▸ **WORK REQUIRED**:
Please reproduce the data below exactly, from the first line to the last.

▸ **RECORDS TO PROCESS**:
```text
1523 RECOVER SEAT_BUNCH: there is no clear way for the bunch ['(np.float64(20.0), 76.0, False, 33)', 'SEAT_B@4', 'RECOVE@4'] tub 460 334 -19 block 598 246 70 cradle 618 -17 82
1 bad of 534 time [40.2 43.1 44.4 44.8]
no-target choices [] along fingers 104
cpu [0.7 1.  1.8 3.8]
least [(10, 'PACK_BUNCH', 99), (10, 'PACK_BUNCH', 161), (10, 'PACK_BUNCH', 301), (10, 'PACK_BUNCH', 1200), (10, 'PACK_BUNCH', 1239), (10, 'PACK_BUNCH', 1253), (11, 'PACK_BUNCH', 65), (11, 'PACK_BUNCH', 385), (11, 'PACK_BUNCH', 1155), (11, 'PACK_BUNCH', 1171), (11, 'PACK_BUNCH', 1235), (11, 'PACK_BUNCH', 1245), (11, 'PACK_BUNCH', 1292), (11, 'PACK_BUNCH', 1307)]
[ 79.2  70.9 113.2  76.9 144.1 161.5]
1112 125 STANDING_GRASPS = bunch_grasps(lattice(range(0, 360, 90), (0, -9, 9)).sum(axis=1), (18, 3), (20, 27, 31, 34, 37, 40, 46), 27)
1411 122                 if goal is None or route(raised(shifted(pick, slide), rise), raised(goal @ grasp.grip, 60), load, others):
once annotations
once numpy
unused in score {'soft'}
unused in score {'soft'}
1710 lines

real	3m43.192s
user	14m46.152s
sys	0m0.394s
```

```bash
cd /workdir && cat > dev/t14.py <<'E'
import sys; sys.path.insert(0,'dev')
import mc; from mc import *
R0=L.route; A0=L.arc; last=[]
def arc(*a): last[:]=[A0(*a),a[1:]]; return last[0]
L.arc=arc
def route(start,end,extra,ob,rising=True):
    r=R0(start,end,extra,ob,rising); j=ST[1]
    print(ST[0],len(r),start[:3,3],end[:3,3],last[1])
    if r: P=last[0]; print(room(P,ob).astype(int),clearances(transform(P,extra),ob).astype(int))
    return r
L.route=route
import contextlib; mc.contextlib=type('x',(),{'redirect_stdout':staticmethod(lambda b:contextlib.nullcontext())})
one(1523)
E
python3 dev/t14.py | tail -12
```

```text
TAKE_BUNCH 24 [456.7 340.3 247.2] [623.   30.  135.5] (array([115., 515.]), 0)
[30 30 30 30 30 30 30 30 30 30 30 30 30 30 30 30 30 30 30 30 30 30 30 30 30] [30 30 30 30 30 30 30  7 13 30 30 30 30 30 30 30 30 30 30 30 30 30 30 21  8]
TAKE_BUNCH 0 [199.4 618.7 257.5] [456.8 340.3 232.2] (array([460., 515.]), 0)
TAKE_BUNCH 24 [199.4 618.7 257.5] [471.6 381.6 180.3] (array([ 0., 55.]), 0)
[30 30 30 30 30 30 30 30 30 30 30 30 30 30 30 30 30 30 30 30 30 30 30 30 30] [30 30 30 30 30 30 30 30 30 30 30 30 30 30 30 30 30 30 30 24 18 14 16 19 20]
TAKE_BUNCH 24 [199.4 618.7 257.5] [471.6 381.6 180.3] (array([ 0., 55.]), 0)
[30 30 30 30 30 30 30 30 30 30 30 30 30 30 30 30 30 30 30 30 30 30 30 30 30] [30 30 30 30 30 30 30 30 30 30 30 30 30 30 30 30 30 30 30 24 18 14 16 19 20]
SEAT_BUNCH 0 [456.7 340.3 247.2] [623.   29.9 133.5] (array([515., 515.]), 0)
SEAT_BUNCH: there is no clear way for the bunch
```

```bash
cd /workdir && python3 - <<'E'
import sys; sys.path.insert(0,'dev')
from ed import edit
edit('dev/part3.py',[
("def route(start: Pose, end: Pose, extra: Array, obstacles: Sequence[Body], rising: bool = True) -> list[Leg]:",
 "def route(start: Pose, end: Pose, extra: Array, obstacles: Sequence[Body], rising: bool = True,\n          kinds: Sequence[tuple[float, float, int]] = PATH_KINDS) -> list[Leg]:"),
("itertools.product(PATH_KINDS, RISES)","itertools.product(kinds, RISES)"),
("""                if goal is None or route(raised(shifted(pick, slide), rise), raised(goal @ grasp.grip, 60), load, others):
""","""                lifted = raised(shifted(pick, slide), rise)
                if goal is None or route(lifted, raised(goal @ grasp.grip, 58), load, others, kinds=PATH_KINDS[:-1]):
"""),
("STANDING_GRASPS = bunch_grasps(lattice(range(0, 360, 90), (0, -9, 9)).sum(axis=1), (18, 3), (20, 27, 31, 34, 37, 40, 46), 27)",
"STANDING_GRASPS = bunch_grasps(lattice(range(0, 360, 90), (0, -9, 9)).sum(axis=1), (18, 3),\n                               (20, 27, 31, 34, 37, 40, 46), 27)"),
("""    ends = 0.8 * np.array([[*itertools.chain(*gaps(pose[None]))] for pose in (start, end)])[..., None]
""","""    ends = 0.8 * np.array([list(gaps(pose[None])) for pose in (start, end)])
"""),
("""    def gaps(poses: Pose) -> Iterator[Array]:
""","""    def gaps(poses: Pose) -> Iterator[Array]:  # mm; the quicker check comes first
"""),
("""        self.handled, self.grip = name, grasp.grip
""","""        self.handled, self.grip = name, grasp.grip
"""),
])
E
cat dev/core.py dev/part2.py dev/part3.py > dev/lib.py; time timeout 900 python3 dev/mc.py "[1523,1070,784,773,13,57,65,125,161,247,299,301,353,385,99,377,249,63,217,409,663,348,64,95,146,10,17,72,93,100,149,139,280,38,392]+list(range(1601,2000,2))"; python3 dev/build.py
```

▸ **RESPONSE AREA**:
```text
1523 RECOVER SEAT_BUNCH: there is no clear way for the bunch ['(np.float64(20.0), 76.0, False, 33)', 'SEAT_B@4', 'RECOVE@4'] tub 460 334 -19 block 598 246 70 cradle 618 -17 82
1 bad of 534 time [40.2 43.1 44.4 44.8]
no-target choices [] along fingers 104
cpu [0.7 1.  1.8 3.8]
least [(10, 'PACK_BUNCH', 99), (10, 'PACK_BUNCH', 161), (10, 'PACK_BUNCH', 301), (10, 'PACK_BUNCH', 1200), (10, 'PACK_BUNCH', 1239), (10, 'PACK_BUNCH', 1253), (11, 'PACK_BUNCH', 65), (11, 'PACK_BUNCH', 385), (11, 'PACK_BUNCH', 1155), (11, 'PACK_BUNCH', 1171), (11, 'PACK_BUNCH', 1235), (11, 'PACK_BUNCH', 1245), (11, 'PACK_BUNCH', 1292), (11, 'PACK_BUNCH', 1307)]
[ 79.2  70.9 113.2  76.9 144.1 161.5]
1112 125 STANDING_GRASPS = bunch_grasps(lattice(range(0, 360, 90), (0, -9, 9)).sum(axis=1), (18, 3), (20, 27, 31, 34, 37, 40, 46), 27)
1411 122                 if goal is None or route(raised(shifted(pick, slide), rise), raised(goal @ grasp.grip, 60), load, others):
once annotations
once numpy
unused in score {'soft'}
unused in score {'soft'}
1710 lines

real	3m43.192s
user	14m46.152s
sys	0m0.394s
```

```bash
cd /workdir && cat > dev/t14.py <<'E'
import sys; sys.path.insert(0,'dev')
import mc; from mc import *
R0=L.route; A0=L.arc; last=[]
def arc(*a): last[:]=[A0(*a),a[1:]]; return last[0]
L.arc=arc
def route(start,end,extra,ob,rising=True):
    r=R0(start,end,extra,ob,rising); j=ST[1]
    print(ST[0],len(r),start[:3,3],end[:3,3],last[1])
    if r: P=last[0]; print(room(P,ob).astype(int),clearances(transform(P,extra),ob).astype(int))
    return r
L.route=route
import contextlib; mc.contextlib=type('x',(),{'redirect_stdout':staticmethod(lambda b:contextlib.nullcontext())})
one(1523)
E
python3 dev/t14.py | tail -12
```

```text
TAKE_BUNCH 24 [456.7 340.3 247.2] [623.   30.  135.5] (array([115., 515.]), 0)
[30 30 30 30 30 30 30 30 30 30 30 30 30 30 30 30 30 30 30 30 30 30 30 30 30] [30 30 30 30 30 30 30  7 13 30 30 30 30 30 30 30 30 30 30 30 30 30 30 21  8]
TAKE_BUNCH 0 [199.4 618.7 257.5] [456.8 340.3 232.2] (array([460., 515.]), 0)
TAKE_BUNCH 24 [199.4 618.7 257.5] [471.6 381.6 180.3] (array([ 0., 55.]), 0)
[30 30 30 30 30 30 30 30 30 30 30 30 30 30 30 30 30 30 30 30 30 30 30 30 30] [30 30 30 30 30 30 30 30 30 30 30 30 30 30 30 30 30 30 30 24 18 14 16 19 20]
TAKE_BUNCH 24 [199.4 618.7 257.5] [471.6 381.6 180.3] (array([ 0., 55.]), 0)
[30 30 30 30 30 30 30 30 30 30 30 30 30 30 30 30 30 30 30 30 30 30 30 30 30] [30 30 30 30 30 30 30 30 30 30 30 30 30 30 30 30 30 30 30 24 18 14 16 19 20]
SEAT_BUNCH 0 [456.7 340.3 247.2] [623.   29.9 133.5] (array([515., 515.]), 0)
SEAT_BUNCH: there is no clear way for the bunch
```

```bash
cd /workdir && python3 - <<'E'
import sys; sys.path.insert(0,'dev')
from ed import edit
edit('dev/part3.py',[
("def route(start: Pose, end: Pose, extra: Array, obstacles: Sequence[Body], rising: bool = True) -> list[Leg]:",
 "def route(start: Pose, end: Pose, extra: Array, obstacles: Sequence[Body], rising: bool = True,\n          kinds: Sequence[tuple[float, float, int]] = PATH_KINDS) -> list[Leg]:"),
("itertools.product(PATH_KINDS, RISES)","itertools.product(kinds, RISES)"),
("""                if goal is None or route(raised(shifted(pick, slide), rise), raised(goal @ grasp.grip, 60), load, others):
""","""                lifted = raised(shifted(pick, slide), rise)
                if goal is None or route(lifted, raised(goal @ grasp.grip, 58), load, others, kinds=PATH_KINDS[:-1]):
"""),
("STANDING_GRASPS = bunch_grasps(lattice(range(0, 360, 90), (0, -9, 9)).sum(axis=1), (18, 3), (20, 27, 31, 34, 37, 40, 46), 27)",
"STANDING_GRASPS = bunch_grasps(lattice(range(0, 360, 90), (0, -9, 9)).sum(axis=1), (18, 3),\n                               (20, 27, 31, 34, 37, 40, 46), 27)"),
("""    ends = 0.8 * np.array([[*itertools.chain(*gaps(pose[None]))] for pose in (start, end)])[..., None]
""","""    ends = 0.8 * np.array([list(gaps(pose[None])) for pose in (start, end)])
"""),
("""    def gaps(poses: Pose) -> Iterator[Array]:
""","""    def gaps(poses: Pose) -> Iterator[Array]:  # mm; the quicker check comes first
"""),
("""        self.handled, self.grip = name, grasp.grip
""","""        self.handled, self.grip = name, grasp.grip
"""),
])
E
cat dev/core.py dev/part2.py dev/part3.py > dev/lib.py; time timeout 900 python3 dev/mc.py "[1523,1070,784,773,13,57,65,125,161,247,299,301,353,385,99,377,249,63,217,409,663,348,64,95,146,10,17,72,93,100,149,139,280,38,392]+list(range(1601,2000,2))"; python3 dev/build.py
```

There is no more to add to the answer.